A vila no interior da França com uma abadia medieval e um dos mercados mais tradicionais da Europa
Vézelay cresceu ao redor de uma antiga abadia beneditina que se tornou um dos grandes centros de peregrinação da Idade Média
Vézelay, na Borgonha, é uma vila medieval erguida sobre a chamada colina eterna, famosa pela Basílica de Sainte-Marie-Madeleine e pelo caminho de peregrinação rumo a Santiago de Compostela. Suas ruas de pedra, casas antigas, vinhedos próximos e feiras regionais criam um ritmo diferente dos destinos franceses mais disputados. É um lugar para caminhar devagar, olhar esculturas românicas e entender como fé, comércio e paisagem moldaram a vida local.

Por que Vézelay é tão importante na história da Borgonha?

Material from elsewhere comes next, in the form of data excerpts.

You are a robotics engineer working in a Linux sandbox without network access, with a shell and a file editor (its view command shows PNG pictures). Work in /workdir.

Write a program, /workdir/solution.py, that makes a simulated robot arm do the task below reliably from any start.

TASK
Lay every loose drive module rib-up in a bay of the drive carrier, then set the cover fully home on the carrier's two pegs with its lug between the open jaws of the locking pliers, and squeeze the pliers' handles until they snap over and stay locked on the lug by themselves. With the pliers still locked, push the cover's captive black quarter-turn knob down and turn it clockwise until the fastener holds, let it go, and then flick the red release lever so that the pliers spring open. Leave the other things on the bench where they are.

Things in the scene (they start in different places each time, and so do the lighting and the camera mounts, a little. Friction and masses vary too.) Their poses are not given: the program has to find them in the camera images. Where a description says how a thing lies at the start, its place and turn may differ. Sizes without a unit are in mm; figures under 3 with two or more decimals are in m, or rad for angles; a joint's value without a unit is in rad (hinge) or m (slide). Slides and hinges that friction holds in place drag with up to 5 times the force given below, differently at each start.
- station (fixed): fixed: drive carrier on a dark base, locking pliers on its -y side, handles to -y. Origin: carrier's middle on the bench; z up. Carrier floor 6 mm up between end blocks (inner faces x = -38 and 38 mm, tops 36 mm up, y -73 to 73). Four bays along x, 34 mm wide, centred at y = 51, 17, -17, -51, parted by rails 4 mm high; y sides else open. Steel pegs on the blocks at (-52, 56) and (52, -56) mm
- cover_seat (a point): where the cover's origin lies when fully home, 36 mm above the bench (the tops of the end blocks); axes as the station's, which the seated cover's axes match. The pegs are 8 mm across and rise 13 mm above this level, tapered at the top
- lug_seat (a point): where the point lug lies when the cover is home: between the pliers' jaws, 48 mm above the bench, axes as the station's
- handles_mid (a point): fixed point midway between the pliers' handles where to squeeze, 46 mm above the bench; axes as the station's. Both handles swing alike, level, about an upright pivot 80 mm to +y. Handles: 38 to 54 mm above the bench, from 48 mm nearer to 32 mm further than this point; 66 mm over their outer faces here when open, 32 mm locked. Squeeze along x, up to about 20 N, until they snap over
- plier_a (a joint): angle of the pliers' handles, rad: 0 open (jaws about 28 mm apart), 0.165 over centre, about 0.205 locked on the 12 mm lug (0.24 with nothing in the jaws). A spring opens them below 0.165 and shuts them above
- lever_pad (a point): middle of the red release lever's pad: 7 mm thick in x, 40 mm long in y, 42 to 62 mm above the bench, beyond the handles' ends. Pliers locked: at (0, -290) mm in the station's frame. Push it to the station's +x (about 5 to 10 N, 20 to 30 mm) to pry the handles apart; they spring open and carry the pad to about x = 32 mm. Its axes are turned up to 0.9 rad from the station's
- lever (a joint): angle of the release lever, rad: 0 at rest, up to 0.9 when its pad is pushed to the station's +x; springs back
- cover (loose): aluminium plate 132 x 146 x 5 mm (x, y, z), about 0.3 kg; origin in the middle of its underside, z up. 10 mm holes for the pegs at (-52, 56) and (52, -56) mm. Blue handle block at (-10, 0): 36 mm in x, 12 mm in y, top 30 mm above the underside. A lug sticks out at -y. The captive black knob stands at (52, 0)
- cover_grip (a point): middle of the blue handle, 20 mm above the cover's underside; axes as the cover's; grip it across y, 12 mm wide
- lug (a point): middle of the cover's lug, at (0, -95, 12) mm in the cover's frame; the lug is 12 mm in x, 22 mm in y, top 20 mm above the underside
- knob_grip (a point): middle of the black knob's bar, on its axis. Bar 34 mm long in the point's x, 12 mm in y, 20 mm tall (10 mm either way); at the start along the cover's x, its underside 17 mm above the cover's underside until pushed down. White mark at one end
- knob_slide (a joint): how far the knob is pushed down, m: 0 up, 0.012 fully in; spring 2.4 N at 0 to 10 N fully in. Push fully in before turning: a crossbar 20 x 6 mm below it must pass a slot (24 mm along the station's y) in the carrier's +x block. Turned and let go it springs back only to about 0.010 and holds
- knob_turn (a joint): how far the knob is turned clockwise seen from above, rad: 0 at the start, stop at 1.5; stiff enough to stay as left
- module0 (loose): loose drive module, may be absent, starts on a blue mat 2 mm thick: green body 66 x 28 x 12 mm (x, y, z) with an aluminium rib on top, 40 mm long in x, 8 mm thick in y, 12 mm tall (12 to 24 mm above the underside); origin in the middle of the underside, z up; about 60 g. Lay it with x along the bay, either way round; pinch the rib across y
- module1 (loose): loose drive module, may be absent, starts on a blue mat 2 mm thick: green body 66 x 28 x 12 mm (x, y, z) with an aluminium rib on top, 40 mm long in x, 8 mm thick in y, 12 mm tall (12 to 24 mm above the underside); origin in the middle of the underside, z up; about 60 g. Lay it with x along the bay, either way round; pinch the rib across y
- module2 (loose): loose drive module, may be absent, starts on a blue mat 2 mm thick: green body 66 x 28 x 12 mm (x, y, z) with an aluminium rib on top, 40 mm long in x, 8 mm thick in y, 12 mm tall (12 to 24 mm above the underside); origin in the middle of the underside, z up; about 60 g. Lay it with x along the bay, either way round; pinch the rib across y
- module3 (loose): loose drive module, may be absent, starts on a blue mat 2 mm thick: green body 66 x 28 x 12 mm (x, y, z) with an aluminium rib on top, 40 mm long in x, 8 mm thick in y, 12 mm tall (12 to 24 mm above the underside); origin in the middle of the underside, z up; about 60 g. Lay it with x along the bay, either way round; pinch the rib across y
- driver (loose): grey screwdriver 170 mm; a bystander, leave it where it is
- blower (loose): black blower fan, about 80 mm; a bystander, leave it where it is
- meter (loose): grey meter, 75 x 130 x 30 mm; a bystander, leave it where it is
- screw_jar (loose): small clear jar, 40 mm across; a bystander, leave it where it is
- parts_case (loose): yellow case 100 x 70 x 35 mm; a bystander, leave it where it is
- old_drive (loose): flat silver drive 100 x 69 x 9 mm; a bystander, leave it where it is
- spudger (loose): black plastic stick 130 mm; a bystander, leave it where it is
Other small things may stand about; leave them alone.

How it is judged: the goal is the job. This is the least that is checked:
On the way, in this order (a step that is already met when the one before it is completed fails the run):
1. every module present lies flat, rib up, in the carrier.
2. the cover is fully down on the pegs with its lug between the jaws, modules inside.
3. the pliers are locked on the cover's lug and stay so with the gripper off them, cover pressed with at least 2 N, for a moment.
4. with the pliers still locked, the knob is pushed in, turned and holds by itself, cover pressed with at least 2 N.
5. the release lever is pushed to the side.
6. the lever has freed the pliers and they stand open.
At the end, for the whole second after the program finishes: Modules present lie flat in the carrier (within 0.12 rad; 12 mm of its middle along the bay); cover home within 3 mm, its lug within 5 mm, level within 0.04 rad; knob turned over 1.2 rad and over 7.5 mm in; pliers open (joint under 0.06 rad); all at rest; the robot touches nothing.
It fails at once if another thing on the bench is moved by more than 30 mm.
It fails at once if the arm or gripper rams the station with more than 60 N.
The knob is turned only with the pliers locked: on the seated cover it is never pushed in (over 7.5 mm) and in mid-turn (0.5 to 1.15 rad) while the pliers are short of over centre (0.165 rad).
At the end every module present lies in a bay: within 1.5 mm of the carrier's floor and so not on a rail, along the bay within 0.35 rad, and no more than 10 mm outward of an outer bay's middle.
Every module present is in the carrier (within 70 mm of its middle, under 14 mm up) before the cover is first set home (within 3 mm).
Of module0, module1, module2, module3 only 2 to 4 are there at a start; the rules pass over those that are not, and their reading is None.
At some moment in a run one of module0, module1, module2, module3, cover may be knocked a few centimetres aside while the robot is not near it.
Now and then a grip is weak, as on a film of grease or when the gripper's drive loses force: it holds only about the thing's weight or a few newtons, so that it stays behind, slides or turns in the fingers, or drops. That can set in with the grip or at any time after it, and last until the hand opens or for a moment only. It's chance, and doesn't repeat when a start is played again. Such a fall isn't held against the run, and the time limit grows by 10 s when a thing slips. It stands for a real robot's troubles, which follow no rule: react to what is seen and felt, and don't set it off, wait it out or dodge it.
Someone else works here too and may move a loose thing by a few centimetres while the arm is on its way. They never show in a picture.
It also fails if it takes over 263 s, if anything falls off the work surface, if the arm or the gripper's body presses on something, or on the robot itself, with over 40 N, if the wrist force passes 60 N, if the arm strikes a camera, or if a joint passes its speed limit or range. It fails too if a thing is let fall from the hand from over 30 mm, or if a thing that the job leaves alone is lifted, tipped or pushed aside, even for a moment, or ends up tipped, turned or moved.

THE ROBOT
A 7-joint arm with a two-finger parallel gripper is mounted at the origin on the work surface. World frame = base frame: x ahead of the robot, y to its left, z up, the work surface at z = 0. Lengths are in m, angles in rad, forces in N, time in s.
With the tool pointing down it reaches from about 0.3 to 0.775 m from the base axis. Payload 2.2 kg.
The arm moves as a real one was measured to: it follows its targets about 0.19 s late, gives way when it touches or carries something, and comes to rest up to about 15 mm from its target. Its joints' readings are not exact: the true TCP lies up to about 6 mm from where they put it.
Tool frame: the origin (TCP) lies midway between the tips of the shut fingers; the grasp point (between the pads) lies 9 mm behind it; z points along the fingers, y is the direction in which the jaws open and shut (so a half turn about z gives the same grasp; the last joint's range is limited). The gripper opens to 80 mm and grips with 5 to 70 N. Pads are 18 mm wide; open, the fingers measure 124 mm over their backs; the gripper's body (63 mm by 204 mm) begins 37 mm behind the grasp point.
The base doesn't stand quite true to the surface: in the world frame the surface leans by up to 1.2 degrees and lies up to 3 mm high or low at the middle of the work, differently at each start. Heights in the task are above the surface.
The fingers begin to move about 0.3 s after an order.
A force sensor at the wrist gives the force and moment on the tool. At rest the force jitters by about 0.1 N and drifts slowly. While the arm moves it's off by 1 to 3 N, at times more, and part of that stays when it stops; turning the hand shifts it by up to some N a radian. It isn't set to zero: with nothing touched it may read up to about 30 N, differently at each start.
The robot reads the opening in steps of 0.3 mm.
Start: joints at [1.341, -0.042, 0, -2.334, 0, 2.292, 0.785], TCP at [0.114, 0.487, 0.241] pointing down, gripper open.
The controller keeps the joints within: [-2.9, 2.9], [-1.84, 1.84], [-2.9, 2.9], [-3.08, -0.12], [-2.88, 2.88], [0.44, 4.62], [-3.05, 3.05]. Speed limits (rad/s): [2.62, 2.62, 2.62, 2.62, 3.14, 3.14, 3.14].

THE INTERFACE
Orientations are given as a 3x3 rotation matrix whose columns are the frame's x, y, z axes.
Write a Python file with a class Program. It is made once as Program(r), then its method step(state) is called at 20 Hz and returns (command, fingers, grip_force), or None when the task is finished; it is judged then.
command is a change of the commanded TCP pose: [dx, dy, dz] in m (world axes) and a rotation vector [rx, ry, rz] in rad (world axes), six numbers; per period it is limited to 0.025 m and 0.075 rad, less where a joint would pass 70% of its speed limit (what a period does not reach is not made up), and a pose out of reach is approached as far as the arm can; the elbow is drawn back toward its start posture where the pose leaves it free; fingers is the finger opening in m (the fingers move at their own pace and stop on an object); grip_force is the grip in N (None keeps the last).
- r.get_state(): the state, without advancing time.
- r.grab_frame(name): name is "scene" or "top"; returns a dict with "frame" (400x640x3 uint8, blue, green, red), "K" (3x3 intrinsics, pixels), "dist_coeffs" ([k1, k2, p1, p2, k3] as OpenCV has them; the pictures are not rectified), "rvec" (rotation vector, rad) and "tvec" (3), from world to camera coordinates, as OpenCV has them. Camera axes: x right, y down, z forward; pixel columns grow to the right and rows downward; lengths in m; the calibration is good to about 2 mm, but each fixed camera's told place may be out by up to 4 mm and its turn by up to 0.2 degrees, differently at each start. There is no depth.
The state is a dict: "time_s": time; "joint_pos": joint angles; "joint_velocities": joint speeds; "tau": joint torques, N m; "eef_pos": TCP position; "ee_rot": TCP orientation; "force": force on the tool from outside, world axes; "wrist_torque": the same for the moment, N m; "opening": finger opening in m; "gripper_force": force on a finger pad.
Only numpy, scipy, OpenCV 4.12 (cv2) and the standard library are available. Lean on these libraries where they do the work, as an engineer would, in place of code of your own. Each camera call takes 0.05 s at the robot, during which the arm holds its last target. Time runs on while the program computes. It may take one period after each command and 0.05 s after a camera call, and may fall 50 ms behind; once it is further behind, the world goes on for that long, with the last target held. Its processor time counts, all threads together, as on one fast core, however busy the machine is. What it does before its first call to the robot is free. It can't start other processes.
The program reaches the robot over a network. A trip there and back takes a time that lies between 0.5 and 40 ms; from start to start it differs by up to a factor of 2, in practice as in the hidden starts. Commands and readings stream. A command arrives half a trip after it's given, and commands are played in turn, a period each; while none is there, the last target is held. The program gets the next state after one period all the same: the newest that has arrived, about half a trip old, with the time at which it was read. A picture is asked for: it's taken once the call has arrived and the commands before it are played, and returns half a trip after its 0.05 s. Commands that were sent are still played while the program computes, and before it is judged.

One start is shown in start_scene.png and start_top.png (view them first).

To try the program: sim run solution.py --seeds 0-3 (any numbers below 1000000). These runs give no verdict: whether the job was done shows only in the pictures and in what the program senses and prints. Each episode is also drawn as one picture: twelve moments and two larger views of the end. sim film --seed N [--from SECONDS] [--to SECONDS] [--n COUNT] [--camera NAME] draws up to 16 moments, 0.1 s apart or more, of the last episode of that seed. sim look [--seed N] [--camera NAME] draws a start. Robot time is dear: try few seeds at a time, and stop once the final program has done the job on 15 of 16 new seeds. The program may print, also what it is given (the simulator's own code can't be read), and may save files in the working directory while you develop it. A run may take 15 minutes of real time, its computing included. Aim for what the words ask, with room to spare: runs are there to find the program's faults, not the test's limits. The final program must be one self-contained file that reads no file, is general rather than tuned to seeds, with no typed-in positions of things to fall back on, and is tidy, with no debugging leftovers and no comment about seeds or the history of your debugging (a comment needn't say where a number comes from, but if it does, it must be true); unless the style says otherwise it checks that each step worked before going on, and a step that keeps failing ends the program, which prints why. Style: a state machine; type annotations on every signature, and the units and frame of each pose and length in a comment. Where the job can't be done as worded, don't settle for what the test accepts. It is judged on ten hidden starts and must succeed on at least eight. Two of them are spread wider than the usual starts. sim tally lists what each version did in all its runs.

Vézelay cresceu ao redor de uma antiga abadia beneditina que se tornou um dos grandes centros de peregrinação da Idade Média. A basílica guarda a memória do culto a Maria Madalena e ganhou importância espiritual, artística e política ao longo dos séculos.
A vila também ficou marcada por episódios ligados às Cruzadas e ao trânsito de peregrinos. Esse passado aparece na subida até a basílica, nas fachadas de pedra, nas portas antigas e na sensação de que o centro histórico ainda funciona como uma rota de chegada ao sagrado.
O que torna a basílica tão especial?
A Basílica de Sainte-Marie-Madeleine é uma das grandes obras românicas da França. O interior impressiona pela nave clara, pelos arcos ritmados e pelos capitéis esculpidos, que contam cenas bíblicas, animais fantásticos e figuras humanas em pedra.
Alguns pontos merecem atenção durante a visita:
- O portal central, com esculturas ligadas à missão dos apóstolos.
- Os capitéis românicos, cada um com cenas e símbolos diferentes.
- A cripta, associada à tradição das relíquias de Maria Madalena.
- A luz natural na nave, especialmente em horários próximos aos solstícios.
- A vista da colina para os campos e vinhedos da Borgonha.
Confira a seguir um vídeo do canal Ttvtraveller mostrando a Vézelay na França:
Como é o mercado e a vida local na vila?
O mercado de Vézelay reflete a tradição rural da Borgonha: queijos, pães, vinhos, mel, frutas da estação, embutidos, legumes e produtos de pequenos produtores aparecem conforme o calendário local. Mais do que uma atração turística, ele mostra a ligação da vila com os agricultores e artesãos da região.
Mesmo fora dos dias de feira, a experiência gastronômica continua nas pequenas lojas, caves, cafés e restaurantes. A vila valoriza produtos simples, como vinho branco da Borgonha, queijos de cabra, terrines, mostardas, doces caseiros e pratos que combinam bem com uma caminhada longa pelas ruas inclinadas.

O que fazer além da abadia principal?
Vézelay não se resume à basílica. O passeio fica melhor quando inclui a muralha, os miradouros, as ruas laterais e os ateliês de artistas que ocupam casas antigas. A paisagem ao redor também convida a caminhadas curtas entre campos, vinhas e pequenas estradas rurais.
Para montar um roteiro completo, inclua experiências como:
- Caminhar pela rua principal até a basílica, sem subir de carro até o topo.
- Visitar galerias, livrarias e oficinas de artesãos locais.
- Provar vinhos da denominação Vézelay em caves próximas.
- Fazer um trecho simbólico do caminho de peregrinação.
- Esticar o passeio até Avallon ou outras vilas do Yonne.
Como chegar, quando visitar e quanto tempo ficar?
A forma mais prática de chegar é de carro, a partir de Auxerre, Avallon, Dijon ou Paris, combinando a vila com outros destinos da Borgonha. Quem depende de transporte público pode usar trem até cidades próximas, como Sermizelles-Vézelay ou Avallon, e completar o trajeto com ônibus, táxi ou transfer local, conferindo horários antes da viagem.
Um dia inteiro permite conhecer a basílica, caminhar pelo centro histórico, almoçar sem pressa e observar a paisagem da colina. Para quem quer provar vinhos, visitar mercados regionais e explorar os arredores, uma noite na vila muda a experiência: depois que os grupos de passagem vão embora, as ruas de pedra, a abadia iluminada e o silêncio da Borgonha mostram por que esse lugar continua atraindo peregrinos, viajantes e amantes de arquitetura medieval.